The familiar local paintings have been made fresh, however, by their installation with works from the Harvard Art Museum.


In almost every case, the Harvard and St. Louis pictures are enhanced by each other.

Take 17th- and 18th-century Neapolitan painting, a seriously underrated school of baroque and rococo art. In the Pulitzer's long, narrow Main Gallery, two paintings by Corrado Giaquinto, a Naples-trained painter who later worked in Rome and Madrid, one owned by Harvard, one by St. Louis, are hung across from each other. Giaquinto has virtually no name recognition today, but seeing the two suavely painted works, both on religious themes, makes you wonder why.

And nearby in one of two large "medallions," St. Louis' pair of paintings on the theme of Judith and Holofernes by Luca Giordano, the leading Neapolitan painter of the previous generation, provides a quick study in influence.

The Harvard paintings are the highlight of the show.

Perhaps the greatest painting in the show is Harvard's Saint Jerome by Jusepe de Ribera, a Spanish artist who worked in Naples. The aged saint stands against a dark chocolate brown ground, his still inwardness a sign of saintliness. The painting demonstrates clearly 17th-century painters' ability to make raw material into a semblance of living and breathing flesh.

This is the kind of unvarnished naturalism that 19th-century painters like Edouard Manet transformed in their own work into modernism. The small still life of books in the painting's lower left could be by the Frenchman.

The Entrance Gallery features three more Neapolitan paintings from Harvard, by Battistello Caracciolo, Andrea Vaccaro and Paolo Finoglia. Each exhibits the unique blend of sensuality and spirituality that was the trademark of Neapolitan style.

In Caracciolo's dramatic St. Sebastian, the Christian martyr is no pretty wimp, as he is often portrayed. His big fleshy body is that of a Roman soldier willing to die for his faith. But his nudity is nearly erotic. Is the saint dying from his wounds or is he expiring from sensual ecstasy?

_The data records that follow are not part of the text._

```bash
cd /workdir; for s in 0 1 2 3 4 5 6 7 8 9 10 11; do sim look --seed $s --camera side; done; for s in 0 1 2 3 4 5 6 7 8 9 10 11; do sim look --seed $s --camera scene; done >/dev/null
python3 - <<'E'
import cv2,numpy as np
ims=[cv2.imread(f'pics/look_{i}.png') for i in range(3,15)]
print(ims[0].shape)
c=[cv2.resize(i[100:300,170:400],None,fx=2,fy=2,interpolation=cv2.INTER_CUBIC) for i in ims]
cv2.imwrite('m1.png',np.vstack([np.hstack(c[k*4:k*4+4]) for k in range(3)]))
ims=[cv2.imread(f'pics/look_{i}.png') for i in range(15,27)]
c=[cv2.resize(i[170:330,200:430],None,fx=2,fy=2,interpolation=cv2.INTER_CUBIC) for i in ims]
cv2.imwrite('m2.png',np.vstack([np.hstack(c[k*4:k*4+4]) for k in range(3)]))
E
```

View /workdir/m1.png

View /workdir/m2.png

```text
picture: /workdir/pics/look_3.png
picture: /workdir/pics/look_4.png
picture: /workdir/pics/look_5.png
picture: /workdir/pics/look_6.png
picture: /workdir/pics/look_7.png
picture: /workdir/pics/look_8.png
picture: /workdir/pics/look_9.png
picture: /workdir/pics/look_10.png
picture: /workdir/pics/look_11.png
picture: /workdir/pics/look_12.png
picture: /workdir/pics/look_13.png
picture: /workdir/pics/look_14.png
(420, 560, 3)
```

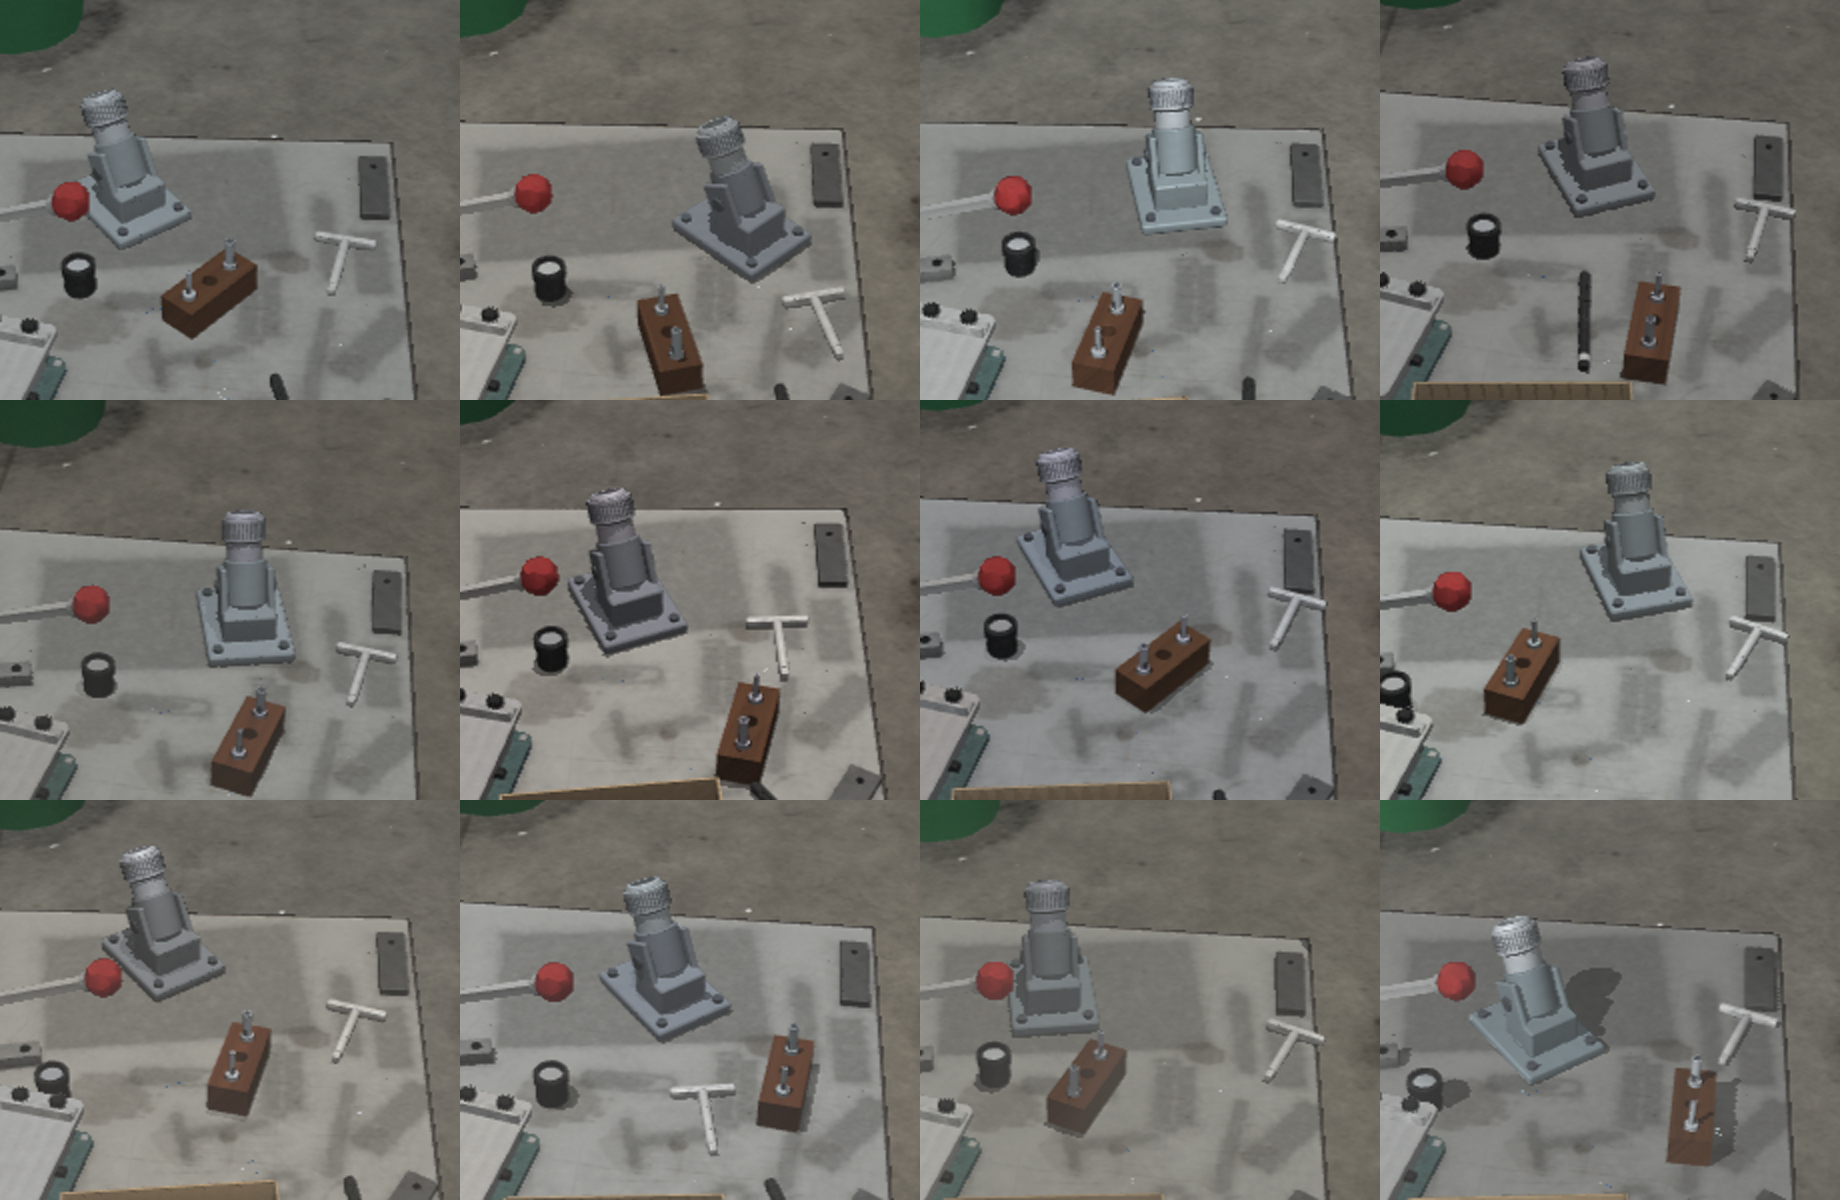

After his residency in the city, early 17th-century Neapolitan painters adopted Caravaggio's radical use of chiaroscuro — the contrast of dark and light tones — that created believable three-dimensional space and volume on the canvas's flat surface. Sebastian's white body emerges with full human physicality from the canvas's dark ground.

These are perfect paintings to hang in the Pulitzer's dark Entrance Gallery, where modern works painted for brightly lighted spaces have not fared so well.

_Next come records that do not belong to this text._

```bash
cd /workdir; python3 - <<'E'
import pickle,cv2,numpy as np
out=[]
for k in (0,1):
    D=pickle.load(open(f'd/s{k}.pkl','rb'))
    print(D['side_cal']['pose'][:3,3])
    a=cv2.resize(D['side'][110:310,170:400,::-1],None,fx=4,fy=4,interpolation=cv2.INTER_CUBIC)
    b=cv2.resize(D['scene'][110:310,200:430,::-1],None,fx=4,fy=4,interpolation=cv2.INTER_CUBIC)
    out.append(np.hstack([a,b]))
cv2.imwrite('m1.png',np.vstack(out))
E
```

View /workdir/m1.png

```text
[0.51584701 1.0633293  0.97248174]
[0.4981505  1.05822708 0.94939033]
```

In addition to being a showcase of great traditional paintings and drawings, the exhibition is an experiment in installation technique and style.

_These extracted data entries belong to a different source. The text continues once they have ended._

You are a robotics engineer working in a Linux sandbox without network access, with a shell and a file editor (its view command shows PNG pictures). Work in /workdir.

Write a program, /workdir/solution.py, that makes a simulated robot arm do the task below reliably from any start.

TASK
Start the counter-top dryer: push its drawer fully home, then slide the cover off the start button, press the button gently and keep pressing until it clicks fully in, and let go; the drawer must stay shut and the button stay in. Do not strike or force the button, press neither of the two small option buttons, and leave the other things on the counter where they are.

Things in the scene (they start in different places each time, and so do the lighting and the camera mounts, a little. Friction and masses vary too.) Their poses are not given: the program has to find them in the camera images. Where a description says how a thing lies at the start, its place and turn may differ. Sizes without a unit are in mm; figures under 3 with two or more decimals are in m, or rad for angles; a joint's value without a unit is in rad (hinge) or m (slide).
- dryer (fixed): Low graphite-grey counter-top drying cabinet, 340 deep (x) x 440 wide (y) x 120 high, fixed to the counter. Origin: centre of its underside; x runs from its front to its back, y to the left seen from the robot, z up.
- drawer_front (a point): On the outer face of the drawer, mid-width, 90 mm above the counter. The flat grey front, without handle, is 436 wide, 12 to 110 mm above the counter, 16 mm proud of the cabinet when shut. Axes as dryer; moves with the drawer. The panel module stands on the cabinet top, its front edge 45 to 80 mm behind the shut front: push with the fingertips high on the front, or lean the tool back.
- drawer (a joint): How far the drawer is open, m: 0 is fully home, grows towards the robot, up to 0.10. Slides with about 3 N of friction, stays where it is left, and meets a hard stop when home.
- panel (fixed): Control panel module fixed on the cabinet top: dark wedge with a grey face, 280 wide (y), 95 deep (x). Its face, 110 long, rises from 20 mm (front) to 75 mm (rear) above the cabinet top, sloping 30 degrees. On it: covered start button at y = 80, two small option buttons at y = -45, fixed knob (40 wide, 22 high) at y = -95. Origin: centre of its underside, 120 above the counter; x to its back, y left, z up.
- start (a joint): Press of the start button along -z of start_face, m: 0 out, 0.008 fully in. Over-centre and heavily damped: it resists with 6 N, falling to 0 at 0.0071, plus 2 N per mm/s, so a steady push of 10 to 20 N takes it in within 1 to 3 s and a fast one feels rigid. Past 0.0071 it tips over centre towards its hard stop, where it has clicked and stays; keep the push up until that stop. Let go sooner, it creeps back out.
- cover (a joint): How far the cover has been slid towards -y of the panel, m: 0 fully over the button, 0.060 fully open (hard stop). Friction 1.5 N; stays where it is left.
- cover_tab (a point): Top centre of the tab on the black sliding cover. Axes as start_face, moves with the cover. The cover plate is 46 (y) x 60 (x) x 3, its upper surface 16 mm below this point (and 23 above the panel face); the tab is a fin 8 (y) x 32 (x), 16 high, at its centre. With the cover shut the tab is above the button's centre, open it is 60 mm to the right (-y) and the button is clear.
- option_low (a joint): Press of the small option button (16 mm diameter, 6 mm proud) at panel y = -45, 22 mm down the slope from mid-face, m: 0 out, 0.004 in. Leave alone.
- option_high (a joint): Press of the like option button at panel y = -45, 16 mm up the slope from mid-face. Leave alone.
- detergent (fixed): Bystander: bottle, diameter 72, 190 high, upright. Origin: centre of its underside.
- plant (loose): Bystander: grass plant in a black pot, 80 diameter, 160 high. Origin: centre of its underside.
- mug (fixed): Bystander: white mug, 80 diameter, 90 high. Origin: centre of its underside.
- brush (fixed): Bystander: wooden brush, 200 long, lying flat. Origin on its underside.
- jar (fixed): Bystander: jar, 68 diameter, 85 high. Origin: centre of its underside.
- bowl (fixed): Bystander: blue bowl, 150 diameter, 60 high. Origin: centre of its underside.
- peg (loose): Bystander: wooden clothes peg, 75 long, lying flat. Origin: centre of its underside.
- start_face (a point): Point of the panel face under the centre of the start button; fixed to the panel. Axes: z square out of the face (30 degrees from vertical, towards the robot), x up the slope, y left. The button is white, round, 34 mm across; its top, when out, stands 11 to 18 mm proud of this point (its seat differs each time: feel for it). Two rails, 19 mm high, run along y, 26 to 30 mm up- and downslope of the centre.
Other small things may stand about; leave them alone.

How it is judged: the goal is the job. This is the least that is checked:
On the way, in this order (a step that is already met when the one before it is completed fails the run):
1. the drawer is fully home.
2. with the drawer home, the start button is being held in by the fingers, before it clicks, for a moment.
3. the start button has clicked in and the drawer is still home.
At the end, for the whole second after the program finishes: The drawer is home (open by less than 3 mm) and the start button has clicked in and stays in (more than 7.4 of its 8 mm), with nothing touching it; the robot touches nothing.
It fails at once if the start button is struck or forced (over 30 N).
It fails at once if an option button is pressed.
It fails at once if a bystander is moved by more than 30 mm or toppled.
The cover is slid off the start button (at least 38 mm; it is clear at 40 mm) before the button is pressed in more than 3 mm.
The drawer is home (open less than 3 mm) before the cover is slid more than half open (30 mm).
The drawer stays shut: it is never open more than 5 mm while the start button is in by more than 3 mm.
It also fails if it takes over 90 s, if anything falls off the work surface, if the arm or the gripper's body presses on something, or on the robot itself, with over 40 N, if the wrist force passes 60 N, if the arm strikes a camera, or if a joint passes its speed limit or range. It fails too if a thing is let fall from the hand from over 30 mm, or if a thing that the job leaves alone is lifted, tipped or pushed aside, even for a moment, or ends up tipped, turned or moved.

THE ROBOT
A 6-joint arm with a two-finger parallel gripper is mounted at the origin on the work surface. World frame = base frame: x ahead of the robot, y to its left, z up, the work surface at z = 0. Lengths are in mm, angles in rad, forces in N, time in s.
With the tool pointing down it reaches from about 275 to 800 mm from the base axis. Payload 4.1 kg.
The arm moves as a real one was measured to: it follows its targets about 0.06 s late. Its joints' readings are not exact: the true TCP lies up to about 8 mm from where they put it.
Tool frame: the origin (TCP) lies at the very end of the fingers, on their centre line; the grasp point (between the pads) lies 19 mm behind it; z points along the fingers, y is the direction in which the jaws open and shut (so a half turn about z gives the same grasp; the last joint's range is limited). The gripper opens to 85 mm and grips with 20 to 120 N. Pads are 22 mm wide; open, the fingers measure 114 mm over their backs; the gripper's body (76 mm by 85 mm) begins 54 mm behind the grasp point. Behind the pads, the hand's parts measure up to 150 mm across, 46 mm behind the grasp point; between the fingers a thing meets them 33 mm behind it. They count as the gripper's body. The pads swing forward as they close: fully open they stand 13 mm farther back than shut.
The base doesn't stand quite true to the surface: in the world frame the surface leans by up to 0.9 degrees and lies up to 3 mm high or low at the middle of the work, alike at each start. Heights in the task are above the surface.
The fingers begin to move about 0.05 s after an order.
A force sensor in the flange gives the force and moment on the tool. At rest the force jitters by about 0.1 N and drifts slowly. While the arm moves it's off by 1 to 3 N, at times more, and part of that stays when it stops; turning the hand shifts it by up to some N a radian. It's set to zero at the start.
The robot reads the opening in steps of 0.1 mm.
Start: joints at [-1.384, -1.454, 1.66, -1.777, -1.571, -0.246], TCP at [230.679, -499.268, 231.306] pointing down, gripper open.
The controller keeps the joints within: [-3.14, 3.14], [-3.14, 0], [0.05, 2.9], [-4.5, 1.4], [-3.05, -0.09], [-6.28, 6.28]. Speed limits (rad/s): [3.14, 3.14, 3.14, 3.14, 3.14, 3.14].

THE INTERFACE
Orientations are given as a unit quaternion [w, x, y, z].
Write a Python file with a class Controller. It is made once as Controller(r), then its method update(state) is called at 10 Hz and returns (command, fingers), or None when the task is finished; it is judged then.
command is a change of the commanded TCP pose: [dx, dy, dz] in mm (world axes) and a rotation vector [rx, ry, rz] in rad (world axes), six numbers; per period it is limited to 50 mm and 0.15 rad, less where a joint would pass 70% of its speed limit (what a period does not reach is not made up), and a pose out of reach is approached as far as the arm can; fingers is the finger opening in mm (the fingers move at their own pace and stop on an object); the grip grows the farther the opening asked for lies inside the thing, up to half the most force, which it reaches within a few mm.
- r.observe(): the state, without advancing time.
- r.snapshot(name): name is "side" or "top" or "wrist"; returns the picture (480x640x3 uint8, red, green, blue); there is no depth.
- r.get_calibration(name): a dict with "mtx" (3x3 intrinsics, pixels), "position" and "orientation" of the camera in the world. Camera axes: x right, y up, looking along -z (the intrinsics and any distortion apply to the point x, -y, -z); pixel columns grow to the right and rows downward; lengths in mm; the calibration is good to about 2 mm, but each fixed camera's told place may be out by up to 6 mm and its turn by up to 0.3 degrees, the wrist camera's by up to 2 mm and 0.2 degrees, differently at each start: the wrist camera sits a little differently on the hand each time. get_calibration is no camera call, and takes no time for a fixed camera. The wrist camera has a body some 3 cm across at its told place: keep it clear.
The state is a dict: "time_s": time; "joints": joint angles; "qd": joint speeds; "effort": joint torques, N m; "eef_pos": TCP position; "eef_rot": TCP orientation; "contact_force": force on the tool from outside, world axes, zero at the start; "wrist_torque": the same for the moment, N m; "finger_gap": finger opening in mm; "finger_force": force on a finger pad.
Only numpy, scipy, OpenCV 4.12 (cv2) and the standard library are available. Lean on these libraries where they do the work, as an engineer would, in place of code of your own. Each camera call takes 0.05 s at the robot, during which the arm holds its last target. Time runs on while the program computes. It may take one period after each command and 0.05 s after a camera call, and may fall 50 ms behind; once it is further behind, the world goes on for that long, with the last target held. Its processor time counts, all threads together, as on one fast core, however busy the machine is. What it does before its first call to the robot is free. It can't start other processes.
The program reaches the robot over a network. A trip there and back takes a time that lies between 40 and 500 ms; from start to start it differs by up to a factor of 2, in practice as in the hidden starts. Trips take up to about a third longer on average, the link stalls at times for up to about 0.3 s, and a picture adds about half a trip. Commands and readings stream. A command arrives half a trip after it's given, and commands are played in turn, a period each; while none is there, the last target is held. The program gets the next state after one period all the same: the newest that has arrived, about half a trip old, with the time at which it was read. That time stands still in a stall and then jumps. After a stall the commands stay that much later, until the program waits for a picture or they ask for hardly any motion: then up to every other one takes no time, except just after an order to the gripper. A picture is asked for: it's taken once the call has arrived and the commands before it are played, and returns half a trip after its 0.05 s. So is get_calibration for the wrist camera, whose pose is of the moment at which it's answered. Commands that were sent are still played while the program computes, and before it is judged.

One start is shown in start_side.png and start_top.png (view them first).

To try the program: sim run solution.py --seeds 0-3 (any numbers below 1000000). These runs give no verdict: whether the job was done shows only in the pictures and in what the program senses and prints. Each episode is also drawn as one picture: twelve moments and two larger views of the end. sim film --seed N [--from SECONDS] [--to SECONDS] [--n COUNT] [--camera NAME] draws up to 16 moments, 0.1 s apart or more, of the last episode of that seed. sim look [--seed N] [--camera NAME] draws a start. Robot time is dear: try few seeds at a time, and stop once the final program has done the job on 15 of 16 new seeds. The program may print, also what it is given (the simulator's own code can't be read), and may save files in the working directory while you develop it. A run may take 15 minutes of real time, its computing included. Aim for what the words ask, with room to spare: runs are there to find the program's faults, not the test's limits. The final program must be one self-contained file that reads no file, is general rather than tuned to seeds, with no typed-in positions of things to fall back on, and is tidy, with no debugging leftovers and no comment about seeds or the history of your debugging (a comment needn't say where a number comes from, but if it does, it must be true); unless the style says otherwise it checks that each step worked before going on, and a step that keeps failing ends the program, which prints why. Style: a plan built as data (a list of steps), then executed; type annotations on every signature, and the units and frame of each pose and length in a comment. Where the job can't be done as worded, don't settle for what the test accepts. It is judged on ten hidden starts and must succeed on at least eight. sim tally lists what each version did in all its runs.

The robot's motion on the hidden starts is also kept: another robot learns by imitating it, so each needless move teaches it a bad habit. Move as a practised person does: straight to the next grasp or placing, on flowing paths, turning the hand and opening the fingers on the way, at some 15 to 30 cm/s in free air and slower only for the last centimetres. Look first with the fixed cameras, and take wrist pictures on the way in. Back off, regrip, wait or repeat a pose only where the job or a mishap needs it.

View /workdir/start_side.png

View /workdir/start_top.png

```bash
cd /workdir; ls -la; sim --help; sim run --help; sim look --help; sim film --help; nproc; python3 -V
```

I have to admit that my hackles rose when I first heard that the Pulitzer was going to use natural light throughout the installation. I have spent too many frustrated hours in museums here and abroad jockeying for the right position to see a painting that is either a mass of glare or an impenetrable puddle of murk.

But with a few exceptions, the Pulitzer experiment in natural lighting has won me over. Of course, the day I visited, it was bright and sunny, and the long Main Gallery was bathed in light that gently caressed the canvas surfaces. We'll have to see how the same gallery fares on a gray day in January. (Pulitzer director Matthias Waschek says that the best time to experience the light is from 2:30 to 3:30 p.m.)

Devoted to Italian gold-ground painting, the Cube Gallery gets failing grades from me. The museum's Madonna and Child by Bartolomeo Vivarini, which glints on the wall opposite the gallery's entry, suggests what the Pulitzer was trying for, but its success is undercut by other works' invisibility.

Lighting is not an issue with the Drawing Cabinet installed in the Lower Gallery.

This might be the best survey of old master drawings ever seen in St. Louis. With great and/or fascinating works by Rubens, Michelangelo, Pontormo, Guido Reni, Agostino Caracci and Veronese, it is an experience not to be missed.